(205f) Improvements in Nucleic Acid Delivery Using VSV-G Vesicles

An assembly of viral structural proteins that is similar to the coat of natural viruses is known as a virus-like particle (VLP). Due to the lack of nucleic acid molecules these structures are replication deficient. The fusiogenic envelope G glycoprotein of the vesicular stomatitis virus (VSV-G) can form VLPs that are released into culture medium after being expressed by animal cells. These VSV-G particles have the capacity to bind naked plasmid DNA and resulting complexes can transfect various animal cell types in presence of polybrene. Actually, production and purification methods of these particles are not fully optimized: Indeed, VSV-G vesicles are generated by transient transfection of HEK293 cells cultivated in adherence with serum and partially purified by ultracentrifugation. These methods are difficult to scale up making costly DNA transfer technology using VSV-G vesicles. Moreover, due to the risk of viral or prion contamination and problems with variability across product lots, the use of serum is not recommended to synthetize molecules dedicated to therapeutic applications. For these reasons VSV-G vesicles-based transfection technology is not yet commercialized.

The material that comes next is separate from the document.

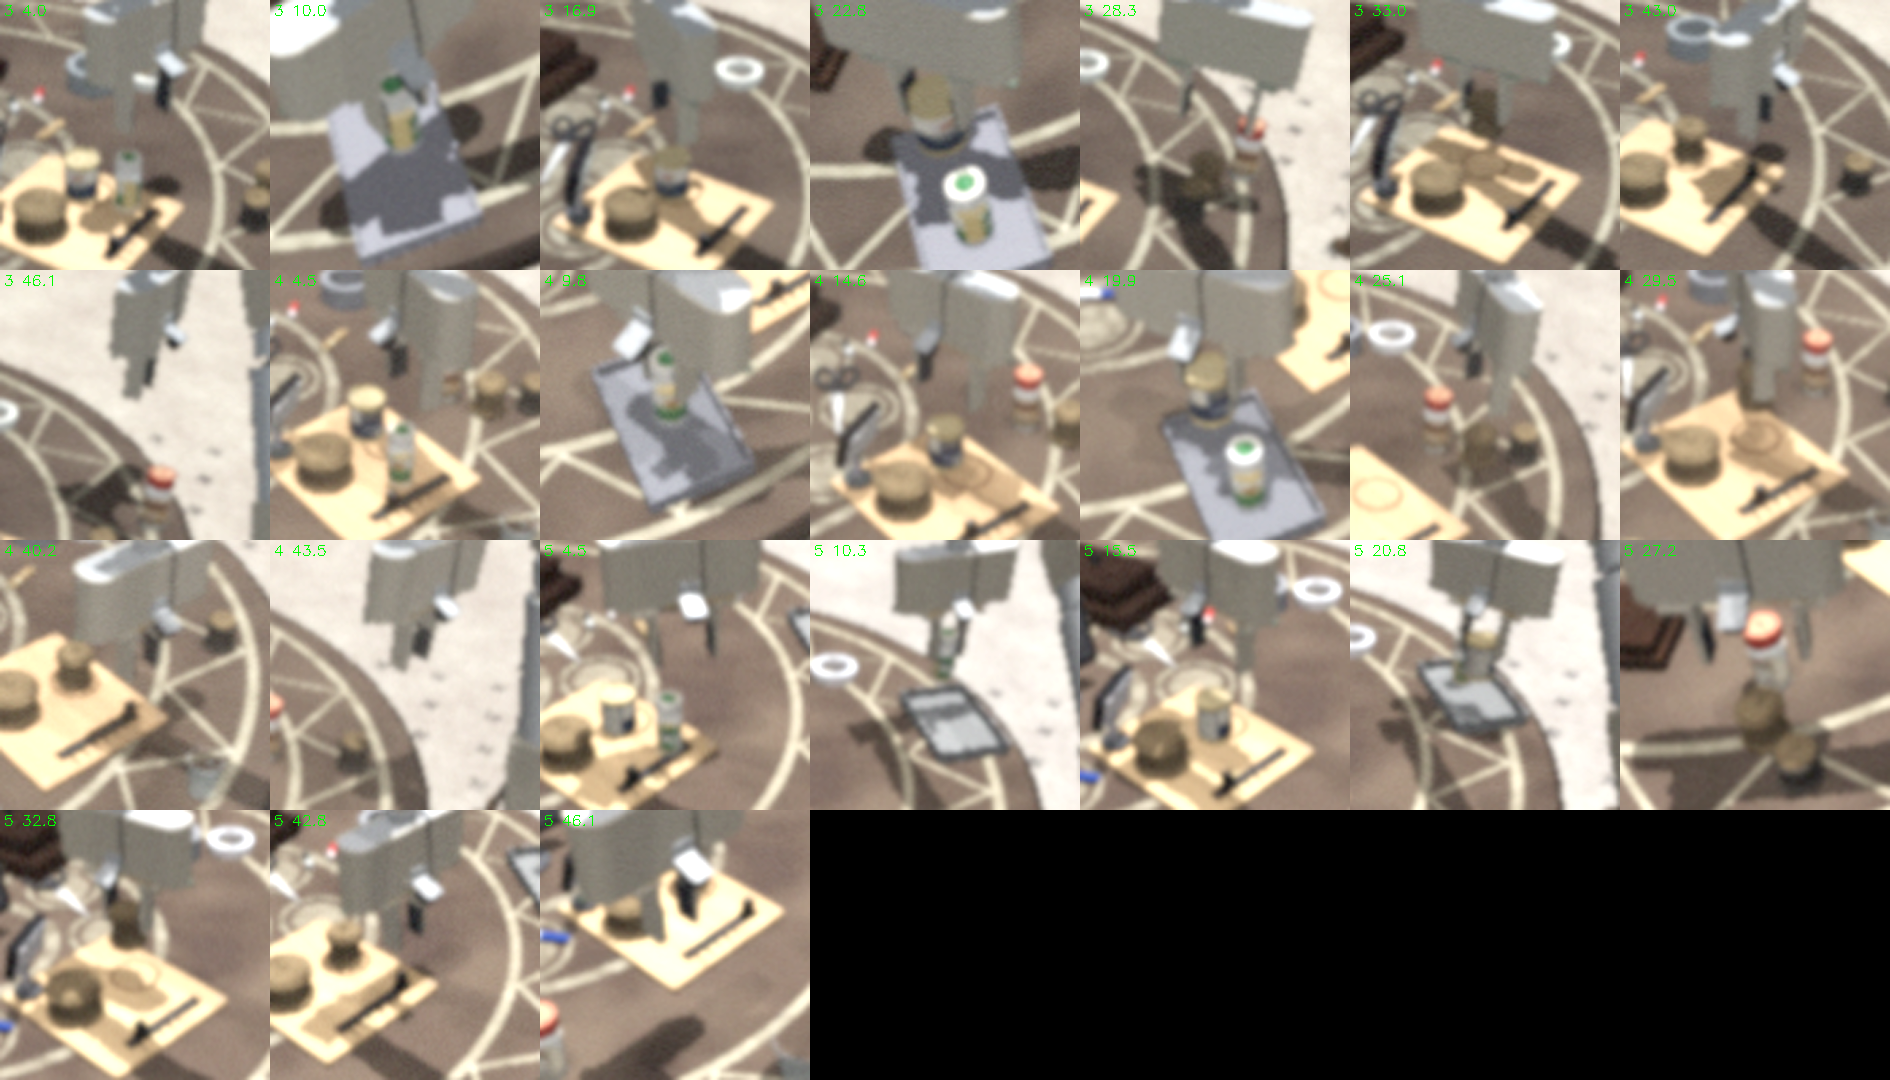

Recently, we have developed an optimized protocol to produce high level of VSV-G vesicles from transfected animal cells. Different parameters have been evaluated: promoter used to control the VSV-G expression (CMV, CMV5 and CR5 promoter), transfection reagent (Calcium phosphate, polyethylenimine and lipofectamine), cell type (HEK293 and CHO cells), cell culture conditions (adherent vs suspension cell culture +/- fetal bovine serum) and production mode (batch, fed batch and batch replacement).

In an attempt to improve efficiency of the VSV-G vesicles-based transfection technology, we have also studied on various human cell types: effects of DNA, vesicles and polybrene concentration, DNA size, cell density, complex formation time, volume of transfection reagent and post-transfection incubation time.  

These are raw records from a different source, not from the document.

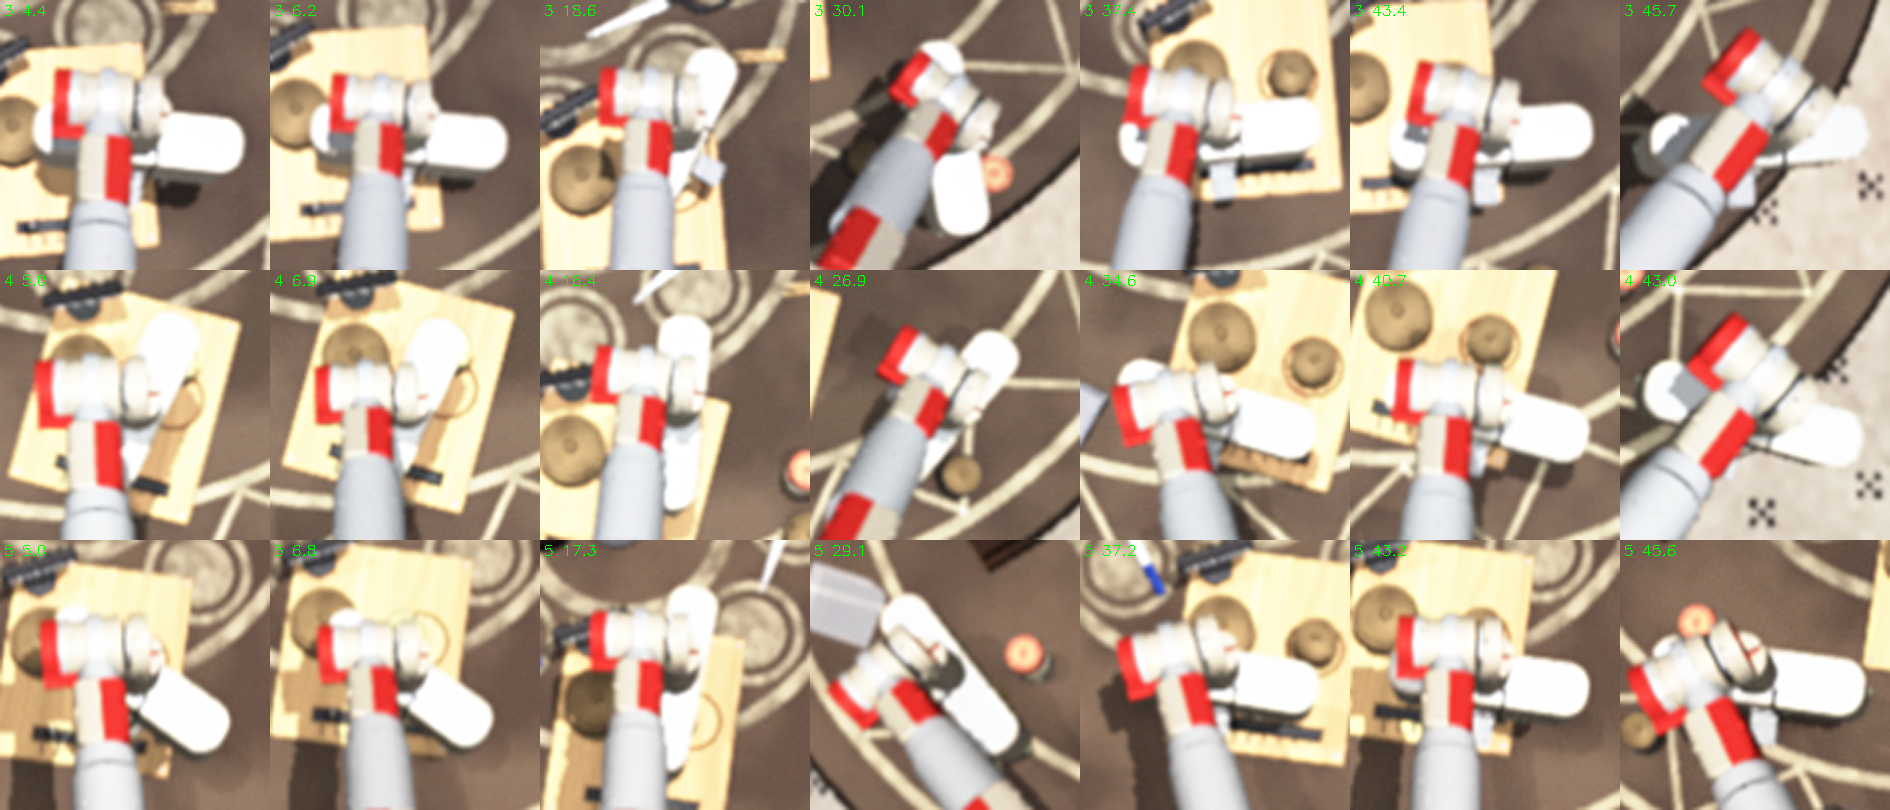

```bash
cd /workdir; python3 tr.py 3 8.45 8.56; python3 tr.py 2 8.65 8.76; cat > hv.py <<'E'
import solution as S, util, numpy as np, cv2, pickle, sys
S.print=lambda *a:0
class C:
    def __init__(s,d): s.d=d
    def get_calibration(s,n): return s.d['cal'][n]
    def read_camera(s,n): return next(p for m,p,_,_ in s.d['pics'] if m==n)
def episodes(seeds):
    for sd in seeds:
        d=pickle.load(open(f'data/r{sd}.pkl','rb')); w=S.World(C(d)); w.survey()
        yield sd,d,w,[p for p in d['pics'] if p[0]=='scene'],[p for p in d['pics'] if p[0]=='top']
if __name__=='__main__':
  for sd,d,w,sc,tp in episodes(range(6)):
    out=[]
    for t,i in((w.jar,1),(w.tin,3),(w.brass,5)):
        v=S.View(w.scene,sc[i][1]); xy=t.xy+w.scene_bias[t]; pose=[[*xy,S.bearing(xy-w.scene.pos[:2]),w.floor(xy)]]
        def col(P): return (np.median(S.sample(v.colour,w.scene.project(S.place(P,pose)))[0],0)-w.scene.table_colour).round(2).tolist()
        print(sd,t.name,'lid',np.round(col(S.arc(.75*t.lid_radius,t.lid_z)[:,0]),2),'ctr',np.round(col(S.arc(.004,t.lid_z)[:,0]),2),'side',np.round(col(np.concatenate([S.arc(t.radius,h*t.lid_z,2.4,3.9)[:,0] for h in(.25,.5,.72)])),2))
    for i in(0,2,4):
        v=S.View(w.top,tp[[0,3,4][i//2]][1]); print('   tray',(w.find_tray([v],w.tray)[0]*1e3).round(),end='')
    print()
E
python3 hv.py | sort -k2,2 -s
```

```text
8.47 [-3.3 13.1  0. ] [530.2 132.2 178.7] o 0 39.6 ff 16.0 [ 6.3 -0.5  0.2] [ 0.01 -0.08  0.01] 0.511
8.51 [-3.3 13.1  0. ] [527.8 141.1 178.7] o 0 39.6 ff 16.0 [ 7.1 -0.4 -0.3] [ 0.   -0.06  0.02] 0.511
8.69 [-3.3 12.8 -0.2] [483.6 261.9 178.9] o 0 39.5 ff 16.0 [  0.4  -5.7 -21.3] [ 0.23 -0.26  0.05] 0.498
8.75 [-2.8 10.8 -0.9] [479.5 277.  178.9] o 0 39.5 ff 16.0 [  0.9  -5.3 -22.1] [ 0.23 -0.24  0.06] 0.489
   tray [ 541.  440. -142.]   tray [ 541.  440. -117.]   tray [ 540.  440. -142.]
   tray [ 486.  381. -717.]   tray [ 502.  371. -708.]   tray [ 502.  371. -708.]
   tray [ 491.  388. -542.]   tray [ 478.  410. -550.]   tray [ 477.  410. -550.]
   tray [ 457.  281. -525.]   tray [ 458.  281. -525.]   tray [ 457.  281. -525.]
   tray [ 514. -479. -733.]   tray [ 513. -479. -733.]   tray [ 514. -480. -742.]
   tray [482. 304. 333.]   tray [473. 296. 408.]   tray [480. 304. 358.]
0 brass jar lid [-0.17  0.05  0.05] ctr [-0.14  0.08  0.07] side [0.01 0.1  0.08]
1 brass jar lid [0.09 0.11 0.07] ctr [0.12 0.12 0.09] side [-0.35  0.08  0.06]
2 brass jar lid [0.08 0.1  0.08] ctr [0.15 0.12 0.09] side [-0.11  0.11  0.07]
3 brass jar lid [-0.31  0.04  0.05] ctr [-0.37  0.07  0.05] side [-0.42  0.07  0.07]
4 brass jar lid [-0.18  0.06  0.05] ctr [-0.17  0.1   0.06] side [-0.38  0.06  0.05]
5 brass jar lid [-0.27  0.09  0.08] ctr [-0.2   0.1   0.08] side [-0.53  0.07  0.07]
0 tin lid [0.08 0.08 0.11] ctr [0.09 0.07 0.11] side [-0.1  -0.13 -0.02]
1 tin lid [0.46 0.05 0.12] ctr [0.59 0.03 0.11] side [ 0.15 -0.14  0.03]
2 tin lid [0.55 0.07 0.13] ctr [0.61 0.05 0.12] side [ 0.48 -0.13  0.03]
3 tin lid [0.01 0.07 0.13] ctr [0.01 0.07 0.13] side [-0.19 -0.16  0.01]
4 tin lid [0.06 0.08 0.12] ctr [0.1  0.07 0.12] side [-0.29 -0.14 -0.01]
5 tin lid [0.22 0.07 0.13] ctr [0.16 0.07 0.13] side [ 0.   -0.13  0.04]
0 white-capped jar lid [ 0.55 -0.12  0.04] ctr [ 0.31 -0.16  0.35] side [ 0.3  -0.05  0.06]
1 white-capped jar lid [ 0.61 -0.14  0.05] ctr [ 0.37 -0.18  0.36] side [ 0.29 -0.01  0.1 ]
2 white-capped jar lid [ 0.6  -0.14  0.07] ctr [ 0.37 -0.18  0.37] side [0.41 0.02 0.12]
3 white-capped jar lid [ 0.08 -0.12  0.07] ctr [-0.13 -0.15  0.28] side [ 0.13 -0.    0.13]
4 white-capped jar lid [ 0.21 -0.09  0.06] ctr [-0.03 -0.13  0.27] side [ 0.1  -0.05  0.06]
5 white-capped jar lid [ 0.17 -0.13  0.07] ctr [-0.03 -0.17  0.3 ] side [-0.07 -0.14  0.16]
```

Furthermore, we have investigated the potential of VSV-G vesicles to deliver siRNA because the therapeutic application of these molecules is promising due to efficient and specific gene silencing. Our strategy consisted to load purified VSV-G vesicles with exogenous siRNA by electroporation.

In conclusion, nucleic acid delivery using VSV-G vesicles is a powerful technology which can be used instead of viral vectors to transfect refractory cells.